Vale3 em forte queda: resultados decepcionam e geopolítica preocupa em 2026

VALE3 Cai em Forte Queda Após Divulgação de Resultados do Primeiro Trimestre de 2026
As ações da Vale3 apresentaram uma queda significativa nesta terça-feira, 29 de maio de 2026, após a divulgação do balanço financeiro referente ao primeiro trimestre do ano. No início da sessão, por volta das 10h45, os papéis da empresa registraram uma desvalorização de 4,9%, com a cotação em R$ 80,32.
Essa movimentação reflete a cautela do mercado em relação aos resultados apresentados pela mineradora, que, apesar de alguns avanços, não atenderam às expectativas dos investidores.
Pressão de Custos e Cenário Geopolítico
Apesar do aumento de 39% no lucro líquido, que representou uma reversão do prejuízo do trimestre anterior, e de um crescimento de 21% no Ebitda ajustado proforma, a preocupação com a pressão de custos se tornou o principal fator de influência. O cenário geopolítico, marcado pelo conflito entre os Estados Unidos e o Irã, intensificou essa apreensão, impactando diretamente a performance da empresa.
Analistas apontaram que a incerteza econômica global contribuiu para a revisão das projeções de crescimento.
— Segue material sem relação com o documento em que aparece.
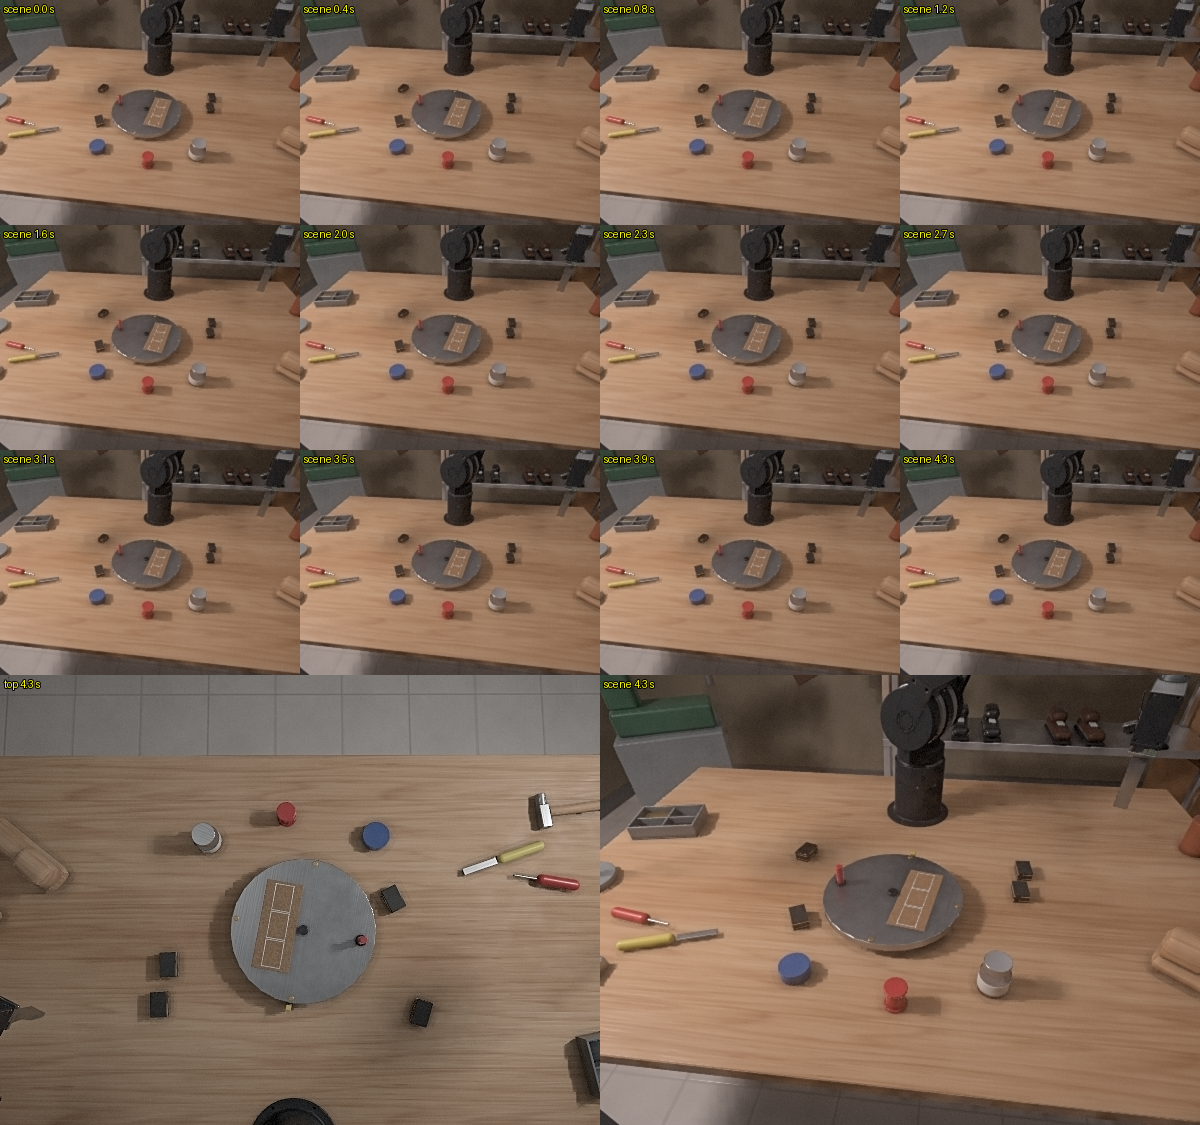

Ebitda Atinge Abaixo do Esperado
O Ebitda ajustado proforma alcançou US$ 3,9 bilhões, um aumento de 21% em relação ao mesmo período do ano anterior. No entanto, a margem de lucro foi de 42%, um pouco inferior ao que o mercado esperava. A XP Investimentos destacou que o Ebitda ficou cerca de 3% abaixo do consenso, o que gerou pressão sobre o valor das ações.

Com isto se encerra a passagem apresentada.